H.R. 1799Heading to a voteJobs & the economy
Bill would triple cash reporting thresholds for banks and businesses
Data as of July 11, 2026
HR 1799 would raise the $10,000 currency transaction report threshold to $30,000, with future inflation adjustments.40-second read · 4 questions answered below
Decoded
What does this do?
This bill raises several dollar thresholds under anti-money-laundering law, including the currency transaction report limit from $10,000 to $30,000, with adjustments every five years for inflation.
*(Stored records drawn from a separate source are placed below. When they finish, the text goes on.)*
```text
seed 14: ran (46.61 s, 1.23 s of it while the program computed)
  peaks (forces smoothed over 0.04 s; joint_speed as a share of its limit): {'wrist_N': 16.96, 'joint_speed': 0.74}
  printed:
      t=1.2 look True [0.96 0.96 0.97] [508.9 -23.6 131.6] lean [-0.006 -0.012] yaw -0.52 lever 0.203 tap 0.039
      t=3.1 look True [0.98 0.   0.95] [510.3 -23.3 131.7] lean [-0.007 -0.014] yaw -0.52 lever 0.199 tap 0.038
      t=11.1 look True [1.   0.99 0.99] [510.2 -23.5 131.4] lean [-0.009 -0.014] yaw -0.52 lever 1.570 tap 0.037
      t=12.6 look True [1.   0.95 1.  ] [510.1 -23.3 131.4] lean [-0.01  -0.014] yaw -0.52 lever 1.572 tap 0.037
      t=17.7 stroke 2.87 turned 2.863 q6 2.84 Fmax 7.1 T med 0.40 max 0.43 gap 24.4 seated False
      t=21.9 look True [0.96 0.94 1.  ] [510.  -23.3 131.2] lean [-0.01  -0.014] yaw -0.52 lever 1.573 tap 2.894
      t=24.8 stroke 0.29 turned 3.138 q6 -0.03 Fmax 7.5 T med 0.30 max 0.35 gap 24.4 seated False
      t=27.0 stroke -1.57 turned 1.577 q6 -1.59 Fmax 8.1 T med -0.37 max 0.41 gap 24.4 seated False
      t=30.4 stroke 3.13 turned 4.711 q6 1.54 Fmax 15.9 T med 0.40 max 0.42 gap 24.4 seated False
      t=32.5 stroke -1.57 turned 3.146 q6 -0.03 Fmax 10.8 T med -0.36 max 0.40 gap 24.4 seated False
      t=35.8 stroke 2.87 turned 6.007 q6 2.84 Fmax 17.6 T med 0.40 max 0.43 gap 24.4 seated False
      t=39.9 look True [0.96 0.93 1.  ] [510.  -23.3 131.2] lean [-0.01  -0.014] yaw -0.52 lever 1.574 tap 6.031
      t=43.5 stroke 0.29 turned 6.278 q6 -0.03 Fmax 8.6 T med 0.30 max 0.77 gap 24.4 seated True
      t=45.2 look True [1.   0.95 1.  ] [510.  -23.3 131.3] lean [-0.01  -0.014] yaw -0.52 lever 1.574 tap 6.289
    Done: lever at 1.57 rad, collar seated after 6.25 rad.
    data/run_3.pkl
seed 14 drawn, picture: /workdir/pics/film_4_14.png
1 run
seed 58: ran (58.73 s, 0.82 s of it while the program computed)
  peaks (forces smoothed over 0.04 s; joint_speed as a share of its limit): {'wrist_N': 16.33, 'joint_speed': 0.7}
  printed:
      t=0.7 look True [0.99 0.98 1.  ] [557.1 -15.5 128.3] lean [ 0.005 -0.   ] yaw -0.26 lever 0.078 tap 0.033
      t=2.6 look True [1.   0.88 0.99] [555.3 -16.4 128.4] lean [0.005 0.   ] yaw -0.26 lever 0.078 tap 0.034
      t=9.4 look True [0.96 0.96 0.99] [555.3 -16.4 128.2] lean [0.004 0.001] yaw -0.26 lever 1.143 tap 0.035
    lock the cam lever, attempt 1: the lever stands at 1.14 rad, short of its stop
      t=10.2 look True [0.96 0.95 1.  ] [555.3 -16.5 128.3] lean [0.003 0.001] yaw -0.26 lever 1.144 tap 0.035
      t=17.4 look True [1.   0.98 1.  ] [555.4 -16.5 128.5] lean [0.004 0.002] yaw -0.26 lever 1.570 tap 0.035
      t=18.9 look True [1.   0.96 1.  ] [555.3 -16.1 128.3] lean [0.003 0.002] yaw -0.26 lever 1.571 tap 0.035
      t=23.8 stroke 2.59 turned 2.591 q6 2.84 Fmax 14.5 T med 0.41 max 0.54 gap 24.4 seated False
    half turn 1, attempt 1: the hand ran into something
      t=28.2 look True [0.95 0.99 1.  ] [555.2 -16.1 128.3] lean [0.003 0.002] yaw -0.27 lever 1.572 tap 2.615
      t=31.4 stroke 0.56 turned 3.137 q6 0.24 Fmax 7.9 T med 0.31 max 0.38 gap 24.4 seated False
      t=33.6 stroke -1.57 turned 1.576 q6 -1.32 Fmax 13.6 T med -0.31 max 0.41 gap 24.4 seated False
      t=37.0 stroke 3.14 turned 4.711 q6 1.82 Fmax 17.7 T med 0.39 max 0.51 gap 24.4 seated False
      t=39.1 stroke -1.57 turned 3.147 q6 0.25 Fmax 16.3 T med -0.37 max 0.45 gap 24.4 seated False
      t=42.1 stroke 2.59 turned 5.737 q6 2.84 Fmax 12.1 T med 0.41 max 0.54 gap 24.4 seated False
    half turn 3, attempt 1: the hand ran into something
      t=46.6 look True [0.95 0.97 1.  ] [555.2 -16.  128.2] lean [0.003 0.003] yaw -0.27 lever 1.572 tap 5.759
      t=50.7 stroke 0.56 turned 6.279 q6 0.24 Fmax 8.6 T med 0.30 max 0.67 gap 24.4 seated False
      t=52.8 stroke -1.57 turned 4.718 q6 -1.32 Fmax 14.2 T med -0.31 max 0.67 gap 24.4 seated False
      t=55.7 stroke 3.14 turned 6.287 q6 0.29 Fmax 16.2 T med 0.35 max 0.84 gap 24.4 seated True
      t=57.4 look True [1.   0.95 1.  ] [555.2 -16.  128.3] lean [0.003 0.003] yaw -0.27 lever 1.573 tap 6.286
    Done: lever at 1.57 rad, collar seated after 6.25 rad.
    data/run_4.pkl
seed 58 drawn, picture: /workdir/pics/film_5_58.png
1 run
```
It also raises the cash-payment reporting threshold for non-financial businesses from $10,000 to $30,000, raises suspicious activity report triggers from $5,000 to $10,000 and from $2,000 to $3,000, and raises the money services business definition threshold from $1,000 to $3,000.
Who does it affect?
Banks, credit unions, money-transfer businesses, non-financial businesses that accept large cash payments (like car dealers), and regulators and law enforcement who use these reports.
Why does it matter?
Raising the thresholds means fewer transactions would automatically trigger reporting to the government, changing how regulators and law enforcement monitor financial activity for money laundering or fraud.
Where does it stand?
- Introduced
- House committee
- House vote — You are here
- Senate
- President's desk
Right now: it's headed for a House floor vote. If the Senate changes it, it goes back to the House before reaching the President.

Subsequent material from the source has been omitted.